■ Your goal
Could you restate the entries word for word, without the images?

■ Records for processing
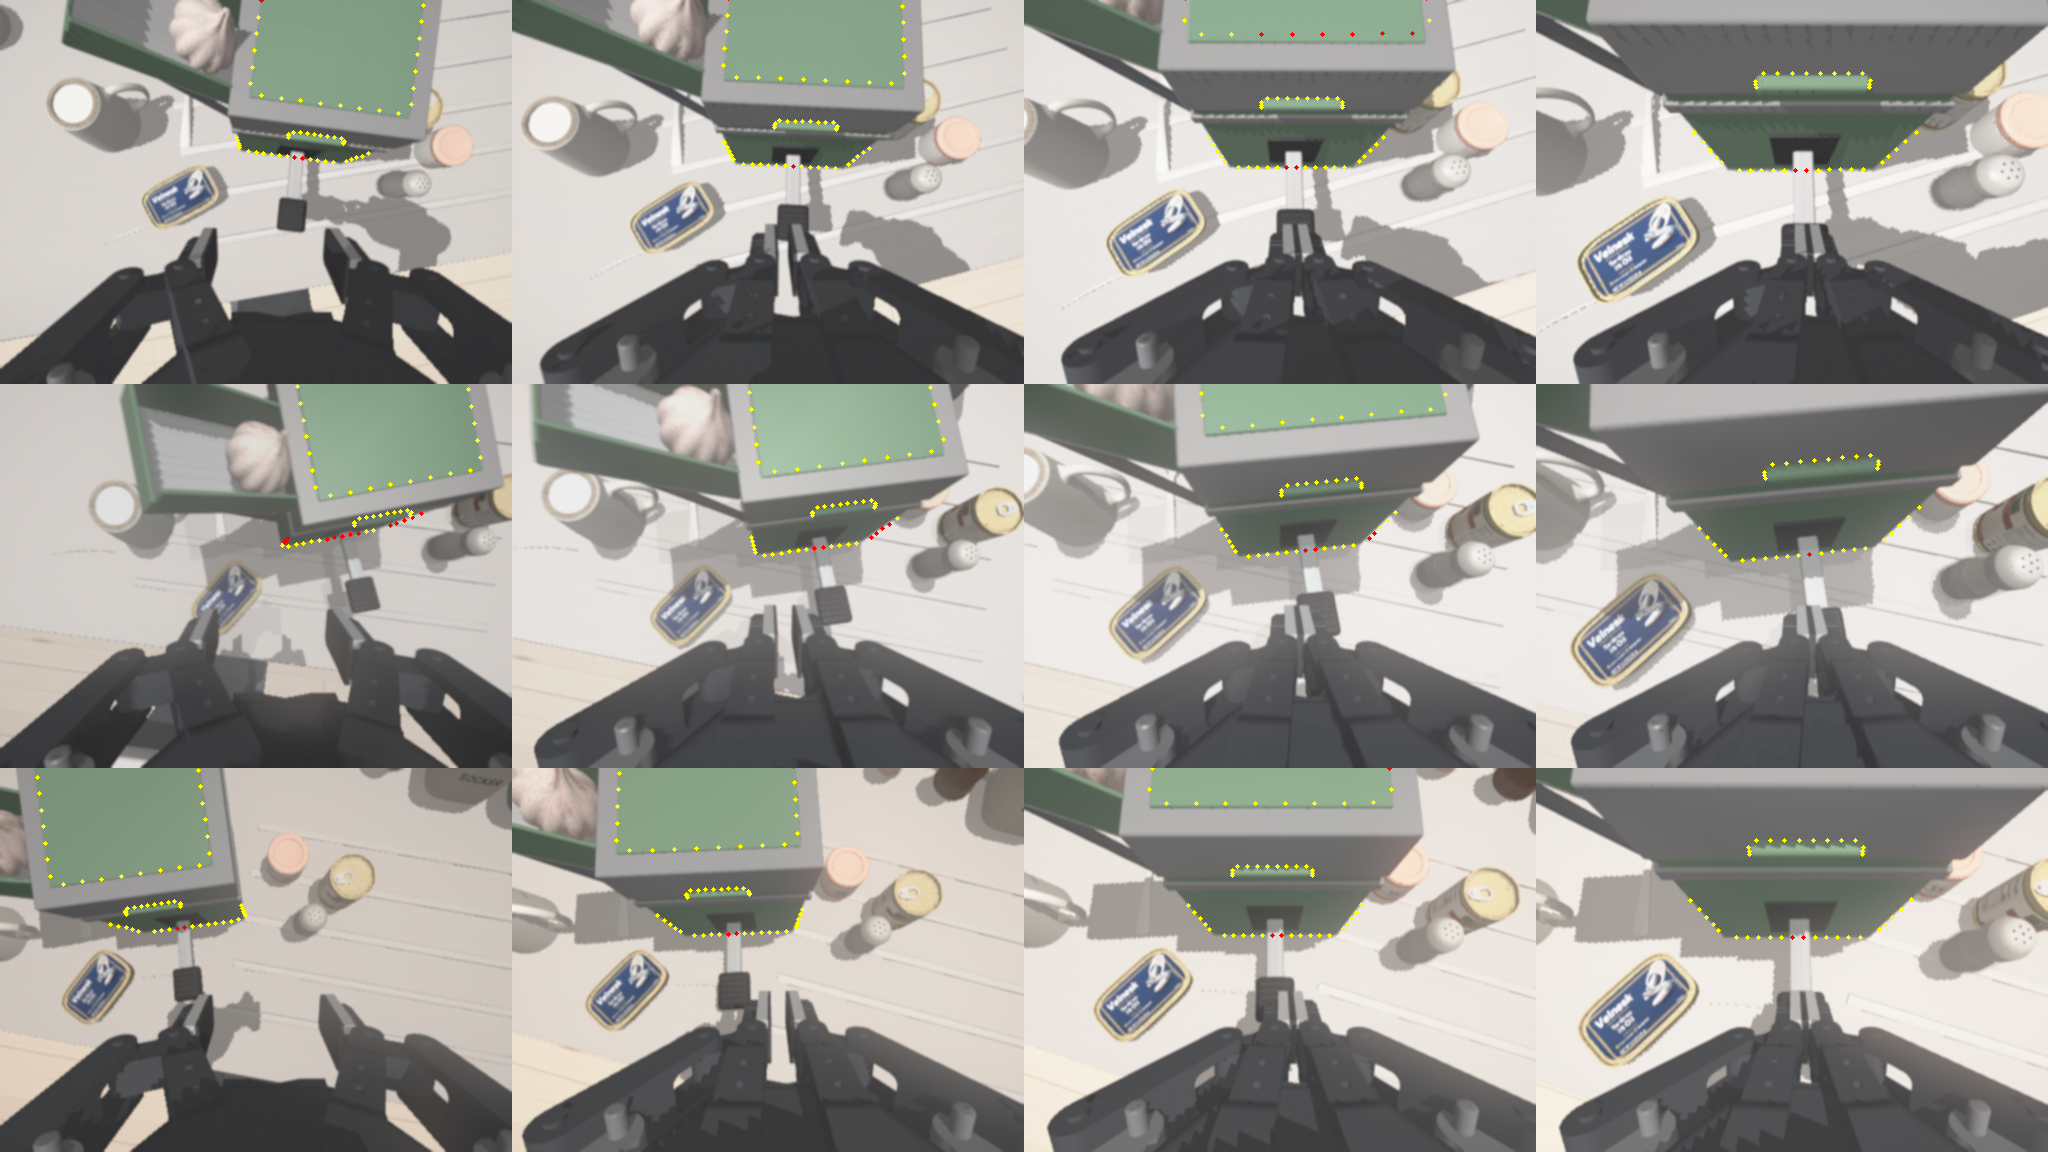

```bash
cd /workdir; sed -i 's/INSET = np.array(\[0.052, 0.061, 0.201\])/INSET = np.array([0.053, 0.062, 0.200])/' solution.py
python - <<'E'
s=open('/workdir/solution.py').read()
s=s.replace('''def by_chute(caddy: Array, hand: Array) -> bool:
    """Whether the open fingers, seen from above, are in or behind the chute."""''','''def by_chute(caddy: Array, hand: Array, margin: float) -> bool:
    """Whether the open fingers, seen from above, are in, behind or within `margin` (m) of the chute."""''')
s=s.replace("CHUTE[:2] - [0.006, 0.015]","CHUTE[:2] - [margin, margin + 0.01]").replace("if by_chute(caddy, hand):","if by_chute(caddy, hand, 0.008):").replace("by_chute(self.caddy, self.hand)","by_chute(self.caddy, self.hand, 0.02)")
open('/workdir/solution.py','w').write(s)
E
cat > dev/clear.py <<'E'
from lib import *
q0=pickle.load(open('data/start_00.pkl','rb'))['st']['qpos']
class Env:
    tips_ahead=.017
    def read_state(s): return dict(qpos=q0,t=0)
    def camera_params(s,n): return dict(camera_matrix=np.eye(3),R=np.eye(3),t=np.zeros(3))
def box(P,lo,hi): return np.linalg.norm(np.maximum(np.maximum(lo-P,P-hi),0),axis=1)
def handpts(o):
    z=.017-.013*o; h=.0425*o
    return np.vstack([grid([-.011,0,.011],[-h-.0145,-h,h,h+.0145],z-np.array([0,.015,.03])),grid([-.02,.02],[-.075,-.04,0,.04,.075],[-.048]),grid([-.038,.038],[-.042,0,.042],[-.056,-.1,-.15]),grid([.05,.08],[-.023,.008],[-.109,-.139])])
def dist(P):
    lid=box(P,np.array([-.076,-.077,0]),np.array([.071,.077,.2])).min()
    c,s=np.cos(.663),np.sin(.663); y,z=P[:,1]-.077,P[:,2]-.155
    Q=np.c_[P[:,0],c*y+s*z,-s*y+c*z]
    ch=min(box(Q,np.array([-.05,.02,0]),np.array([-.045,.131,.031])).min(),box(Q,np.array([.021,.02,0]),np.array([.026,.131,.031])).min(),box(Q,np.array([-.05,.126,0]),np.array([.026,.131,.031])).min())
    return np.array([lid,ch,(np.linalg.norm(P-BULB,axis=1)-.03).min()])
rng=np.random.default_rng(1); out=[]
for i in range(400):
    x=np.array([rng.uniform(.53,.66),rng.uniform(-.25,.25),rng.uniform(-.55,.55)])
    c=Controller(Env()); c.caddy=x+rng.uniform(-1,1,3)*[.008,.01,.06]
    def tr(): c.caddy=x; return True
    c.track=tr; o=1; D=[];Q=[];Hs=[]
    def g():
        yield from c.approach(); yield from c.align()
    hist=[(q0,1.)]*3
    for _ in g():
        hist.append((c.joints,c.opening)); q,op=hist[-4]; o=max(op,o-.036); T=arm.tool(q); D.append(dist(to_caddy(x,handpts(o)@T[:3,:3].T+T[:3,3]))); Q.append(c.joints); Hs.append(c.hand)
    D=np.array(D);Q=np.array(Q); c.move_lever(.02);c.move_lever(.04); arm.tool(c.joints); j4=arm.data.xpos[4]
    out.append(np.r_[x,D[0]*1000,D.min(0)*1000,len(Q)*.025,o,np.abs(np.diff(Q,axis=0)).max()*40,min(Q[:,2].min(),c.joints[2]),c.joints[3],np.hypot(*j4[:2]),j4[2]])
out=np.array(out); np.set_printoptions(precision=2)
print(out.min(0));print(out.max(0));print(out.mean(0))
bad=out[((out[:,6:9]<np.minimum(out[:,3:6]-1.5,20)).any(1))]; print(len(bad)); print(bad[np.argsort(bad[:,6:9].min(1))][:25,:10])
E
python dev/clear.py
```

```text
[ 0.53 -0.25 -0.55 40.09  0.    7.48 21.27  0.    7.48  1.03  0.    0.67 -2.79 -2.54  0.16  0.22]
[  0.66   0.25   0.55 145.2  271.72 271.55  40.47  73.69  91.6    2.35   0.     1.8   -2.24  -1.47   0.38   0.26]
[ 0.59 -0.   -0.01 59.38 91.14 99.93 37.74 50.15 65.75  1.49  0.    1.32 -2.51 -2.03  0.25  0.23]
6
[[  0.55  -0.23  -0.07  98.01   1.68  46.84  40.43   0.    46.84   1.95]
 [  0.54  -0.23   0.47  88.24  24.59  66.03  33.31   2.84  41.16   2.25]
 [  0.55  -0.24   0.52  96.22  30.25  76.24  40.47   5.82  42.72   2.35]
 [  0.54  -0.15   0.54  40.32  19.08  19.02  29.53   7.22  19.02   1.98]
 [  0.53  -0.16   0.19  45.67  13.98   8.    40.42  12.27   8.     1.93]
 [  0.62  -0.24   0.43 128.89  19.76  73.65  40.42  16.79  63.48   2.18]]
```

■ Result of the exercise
```bash
cd /workdir; sed -i 's/INSET = np.array(\[0.052, 0.061, 0.201\])/INSET = np.array([0.053, 0.062, 0.200])/' solution.py
python - <<'E'
s=open('/workdir/solution.py').read()
s=s.replace('''def by_chute(caddy: Array, hand: Array) -> bool:
    """Whether the open fingers, seen from above, are in or behind the chute."""''','''def by_chute(caddy: Array, hand: Array, margin: float) -> bool:
    """Whether the open fingers, seen from above, are in, behind or within `margin` (m) of the chute."""''')
s=s.replace("CHUTE[:2] - [0.006, 0.015]","CHUTE[:2] - [margin, margin + 0.01]").replace("if by_chute(caddy, hand):","if by_chute(caddy, hand, 0.008):").replace("by_chute(self.caddy, self.hand)","by_chute(self.caddy, self.hand, 0.02)")
open('/workdir/solution.py','w').write(s)
E
cat > dev/clear.py <<'E'
from lib import *
q0=pickle.load(open('data/start_00.pkl','rb'))['st']['qpos']
class Env:
    tips_ahead=.017
    def read_state(s): return dict(qpos=q0,t=0)
    def camera_params(s,n): return dict(camera_matrix=np.eye(3),R=np.eye(3),t=np.zeros(3))
def box(P,lo,hi): return np.linalg.norm(np.maximum(np.maximum(lo-P,P-hi),0),axis=1)
def handpts(o):
    z=.017-.013*o; h=.0425*o
    return np.vstack([grid([-.011,0,.011],[-h-.0145,-h,h,h+.0145],z-np.array([0,.015,.03])),grid([-.02,.02],[-.075,-.04,0,.04,.075],[-.048]),grid([-.038,.038],[-.042,0,.042],[-.056,-.1,-.15]),grid([.05,.08],[-.023,.008],[-.109,-.139])])
def dist(P):
    lid=box(P,np.array([-.076,-.077,0]),np.array([.071,.077,.2])).min()
    c,s=np.cos(.663),np.sin(.663); y,z=P[:,1]-.077,P[:,2]-.155
    Q=np.c_[P[:,0],c*y+s*z,-s*y+c*z]
    ch=min(box(Q,np.array([-.05,.02,0]),np.array([-.045,.131,.031])).min(),box(Q,np.array([.021,.02,0]),np.array([.026,.131,.031])).min(),box(Q,np.array([-.05,.126,0]),np.array([.026,.131,.031])).min())
    return np.array([lid,ch,(np.linalg.norm(P-BULB,axis=1)-.03).min()])
rng=np.random.default_rng(1); out=[]
for i in range(400):
    x=np.array([rng.uniform(.53,.66),rng.uniform(-.25,.25),rng.uniform(-.55,.55)])
    c=Controller(Env()); c.caddy=x+rng.uniform(-1,1,3)*[.008,.01,.06]
    def tr(): c.caddy=x; return True
    c.track=tr; o=1; D=[];Q=[];Hs=[]
    def g():
        yield from c.approach(); yield from c.align()
    hist=[(q0,1.)]*3
    for _ in g():
        hist.append((c.joints,c.opening)); q,op=hist[-4]; o=max(op,o-.036); T=arm.tool(q); D.append(dist(to_caddy(x,handpts(o)@T[:3,:3].T+T[:3,3]))); Q.append(c.joints); Hs.append(c.hand)
    D=np.array(D);Q=np.array(Q); c.move_lever(.02);c.move_lever(.04); arm.tool(c.joints); j4=arm.data.xpos[4]
    out.append(np.r_[x,D[0]*1000,D.min(0)*1000,len(Q)*.025,o,np.abs(np.diff(Q,axis=0)).max()*40,min(Q[:,2].min(),c.joints[2]),c.joints[3],np.hypot(*j4[:2]),j4[2]])
out=np.array(out); np.set_printoptions(precision=2)
print(out.min(0));print(out.max(0));print(out.mean(0))
bad=out[((out[:,6:9]<np.minimum(out[:,3:6]-1.5,20)).any(1))]; print(len(bad)); print(bad[np.argsort(bad[:,6:9].min(1))][:25,:10])
E
python dev/clear.py
```

```text
[ 0.53 -0.25 -0.55 40.09  0.    7.48 21.27  0.    7.48  1.03  0.    0.67 -2.79 -2.54  0.16  0.22]
[  0.66   0.25   0.55 145.2  271.72 271.55  40.47  73.69  91.6    2.35   0.     1.8   -2.24  -1.47   0.38   0.26]
[ 0.59 -0.   -0.01 59.38 91.14 99.93 37.74 50.15 65.75  1.49  0.    1.32 -2.51 -2.03  0.25  0.23]
6
[[  0.55  -0.23  -0.07  98.01   1.68  46.84  40.43   0.    46.84   1.95]
 [  0.54  -0.23   0.47  88.24  24.59  66.03  33.31   2.84  41.16   2.25]
 [  0.55  -0.24   0.52  96.22  30.25  76.24  40.47   5.82  42.72   2.35]
 [  0.54  -0.15   0.54  40.32  19.08  19.02  29.53   7.22  19.02   1.98]
 [  0.53  -0.16   0.19  45.67  13.98   8.    40.42  12.27   8.     1.93]
 [  0.62  -0.24   0.43 128.89  19.76  73.65  40.42  16.79  63.48   2.18]]
```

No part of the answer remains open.